A small percentage of patients maintain a euthyroid state with ophthalmopathy consistent with Graves’ disease. The clinical diagnosis of Graves’ ophthalmopathy can frequently be made on the basis of eye findings alone. Indeed, 5% of patients present with the classic signs of Graves’ ophthalmopathy but are found to be chemically and clinically euthyroid. In the patient who has either a present experience or a history of hyperthyroidism, the diagnosis is usually immediate. However, in those patients without such history, evidence of eyelid retraction and eyelid lag is virtually pathognomonic. Important officebased tests include the following:

•Best corrected visual acuities

•Pupillary testing (rule out afferent papillary defect)

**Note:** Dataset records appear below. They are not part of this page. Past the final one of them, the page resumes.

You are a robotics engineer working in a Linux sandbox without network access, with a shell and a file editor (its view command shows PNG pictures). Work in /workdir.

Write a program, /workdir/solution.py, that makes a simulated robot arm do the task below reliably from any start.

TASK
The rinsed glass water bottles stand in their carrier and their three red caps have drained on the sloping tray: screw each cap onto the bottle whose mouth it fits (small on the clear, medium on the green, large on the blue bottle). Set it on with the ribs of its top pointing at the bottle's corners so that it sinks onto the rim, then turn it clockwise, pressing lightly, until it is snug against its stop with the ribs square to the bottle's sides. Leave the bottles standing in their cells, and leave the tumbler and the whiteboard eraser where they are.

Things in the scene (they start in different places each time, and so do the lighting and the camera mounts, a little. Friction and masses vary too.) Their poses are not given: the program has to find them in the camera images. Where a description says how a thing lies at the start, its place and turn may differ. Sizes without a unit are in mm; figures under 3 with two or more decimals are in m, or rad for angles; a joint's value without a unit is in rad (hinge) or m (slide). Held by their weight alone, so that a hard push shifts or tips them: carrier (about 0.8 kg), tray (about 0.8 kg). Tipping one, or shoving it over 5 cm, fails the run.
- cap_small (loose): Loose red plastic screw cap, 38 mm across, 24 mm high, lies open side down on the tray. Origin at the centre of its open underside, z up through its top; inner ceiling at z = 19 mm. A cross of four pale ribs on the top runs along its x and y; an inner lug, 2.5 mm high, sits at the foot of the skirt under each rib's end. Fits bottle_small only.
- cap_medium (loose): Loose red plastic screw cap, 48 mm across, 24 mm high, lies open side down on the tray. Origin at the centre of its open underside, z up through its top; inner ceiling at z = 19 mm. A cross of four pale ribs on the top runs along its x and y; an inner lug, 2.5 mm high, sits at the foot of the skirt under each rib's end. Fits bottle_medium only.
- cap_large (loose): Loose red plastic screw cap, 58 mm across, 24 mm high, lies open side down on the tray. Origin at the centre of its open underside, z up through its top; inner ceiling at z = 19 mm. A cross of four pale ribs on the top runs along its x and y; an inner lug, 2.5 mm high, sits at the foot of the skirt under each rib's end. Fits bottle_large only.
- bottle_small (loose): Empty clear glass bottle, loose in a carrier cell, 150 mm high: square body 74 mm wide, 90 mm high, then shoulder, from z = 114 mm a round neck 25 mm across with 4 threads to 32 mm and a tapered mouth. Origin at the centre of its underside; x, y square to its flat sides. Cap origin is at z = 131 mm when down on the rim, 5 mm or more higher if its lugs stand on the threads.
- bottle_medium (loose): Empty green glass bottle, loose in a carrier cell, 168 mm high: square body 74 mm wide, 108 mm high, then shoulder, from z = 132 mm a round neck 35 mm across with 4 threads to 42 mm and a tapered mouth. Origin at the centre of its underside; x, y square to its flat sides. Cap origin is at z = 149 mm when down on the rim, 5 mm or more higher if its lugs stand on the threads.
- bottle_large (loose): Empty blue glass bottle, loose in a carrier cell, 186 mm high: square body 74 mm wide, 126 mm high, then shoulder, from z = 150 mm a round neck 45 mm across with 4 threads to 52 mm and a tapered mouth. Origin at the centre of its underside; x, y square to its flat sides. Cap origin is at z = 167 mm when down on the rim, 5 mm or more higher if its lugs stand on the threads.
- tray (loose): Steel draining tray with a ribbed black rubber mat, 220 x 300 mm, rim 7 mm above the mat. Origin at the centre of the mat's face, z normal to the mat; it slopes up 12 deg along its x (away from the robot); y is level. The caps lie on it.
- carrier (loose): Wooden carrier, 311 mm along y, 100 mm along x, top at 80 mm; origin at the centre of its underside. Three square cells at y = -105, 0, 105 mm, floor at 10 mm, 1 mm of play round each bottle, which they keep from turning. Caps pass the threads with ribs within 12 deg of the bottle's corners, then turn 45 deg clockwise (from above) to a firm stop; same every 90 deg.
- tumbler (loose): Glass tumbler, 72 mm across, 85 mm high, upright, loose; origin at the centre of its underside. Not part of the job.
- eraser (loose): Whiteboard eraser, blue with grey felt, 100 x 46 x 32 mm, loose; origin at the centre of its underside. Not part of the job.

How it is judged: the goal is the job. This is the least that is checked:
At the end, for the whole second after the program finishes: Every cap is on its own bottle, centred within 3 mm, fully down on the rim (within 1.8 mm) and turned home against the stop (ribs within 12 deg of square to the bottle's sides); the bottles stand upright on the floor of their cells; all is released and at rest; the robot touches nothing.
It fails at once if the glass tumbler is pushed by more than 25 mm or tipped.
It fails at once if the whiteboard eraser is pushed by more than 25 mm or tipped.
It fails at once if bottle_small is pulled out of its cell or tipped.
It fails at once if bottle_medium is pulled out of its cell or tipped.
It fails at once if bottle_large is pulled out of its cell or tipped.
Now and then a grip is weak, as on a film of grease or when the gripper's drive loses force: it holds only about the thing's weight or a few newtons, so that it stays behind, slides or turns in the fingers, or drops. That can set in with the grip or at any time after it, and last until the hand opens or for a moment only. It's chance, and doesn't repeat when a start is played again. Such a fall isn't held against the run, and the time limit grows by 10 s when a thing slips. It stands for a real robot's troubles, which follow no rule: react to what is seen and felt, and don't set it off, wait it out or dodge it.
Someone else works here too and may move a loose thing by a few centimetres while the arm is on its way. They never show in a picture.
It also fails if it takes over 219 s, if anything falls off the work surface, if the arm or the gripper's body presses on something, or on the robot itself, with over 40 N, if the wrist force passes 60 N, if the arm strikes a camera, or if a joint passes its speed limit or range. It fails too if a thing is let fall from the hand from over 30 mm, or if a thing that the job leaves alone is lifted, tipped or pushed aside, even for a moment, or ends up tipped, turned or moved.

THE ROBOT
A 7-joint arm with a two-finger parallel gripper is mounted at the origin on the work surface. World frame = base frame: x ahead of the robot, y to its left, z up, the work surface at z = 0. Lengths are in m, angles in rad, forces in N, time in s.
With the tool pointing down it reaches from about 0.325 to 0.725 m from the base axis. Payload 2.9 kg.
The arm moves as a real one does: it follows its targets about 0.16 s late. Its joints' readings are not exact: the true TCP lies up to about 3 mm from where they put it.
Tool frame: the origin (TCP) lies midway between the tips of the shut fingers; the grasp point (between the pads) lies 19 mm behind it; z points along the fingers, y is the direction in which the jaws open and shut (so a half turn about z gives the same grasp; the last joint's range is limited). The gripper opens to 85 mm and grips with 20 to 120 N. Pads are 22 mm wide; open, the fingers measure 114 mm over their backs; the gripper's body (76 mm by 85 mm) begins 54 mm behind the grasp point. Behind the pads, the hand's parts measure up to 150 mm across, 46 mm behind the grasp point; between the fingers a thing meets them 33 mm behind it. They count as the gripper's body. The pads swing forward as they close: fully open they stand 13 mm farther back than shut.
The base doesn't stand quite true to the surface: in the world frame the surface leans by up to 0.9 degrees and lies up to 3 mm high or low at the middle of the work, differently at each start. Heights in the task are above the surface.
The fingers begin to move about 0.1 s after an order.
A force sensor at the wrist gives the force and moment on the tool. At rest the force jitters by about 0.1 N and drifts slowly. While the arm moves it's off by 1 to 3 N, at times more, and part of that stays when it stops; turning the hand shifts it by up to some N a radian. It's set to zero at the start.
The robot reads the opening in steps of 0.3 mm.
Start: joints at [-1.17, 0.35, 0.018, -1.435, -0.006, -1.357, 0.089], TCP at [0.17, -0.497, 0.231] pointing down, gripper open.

•Exophthalmometry (baseline readings)

•Monocular color testing (rules out optic nerve involvement)

•Motility testing (evaluates diplopia on up-gaze/possible forced duction on inferior rectus muscle)

•Lid position/assessment (rules out upper lid retraction)

•Bell’s phenomenon (intact/absent)

•Retropulsion of the globe (rules out orbital tumor)

•Biomicroscopy (evaluates corneal integrity/tear film/ superior limbic keratoconjunctivitis)

•Extended ophthalmoscopy (optic nerves)

•Automated perimetry (central threshold testing).

The measurement of proptosis, using an exophthalmometer to measure from the lateral orbital rim to the anterior corneal surface, is important in tracking disease progression. Vertical diplopia is common, secondary to fibrosis of the inferior rectus, and accounts for the majority of sudden-onset diplopia in middle-aged women. Therefore a thorough evaluation of the ocular motility is essential. Fibrosis of the inferior rectus muscle can also be associated with an increased intraocular pressure elevation of more than 10 mm Hg when, on attempted up-gaze, the superior rectus pulls against a tight inferior rectus, compressing the globe. Demonstrating this variation of intraocular pressure from the primary position and on attempting up-gaze strongly supports inferior rectus contracture.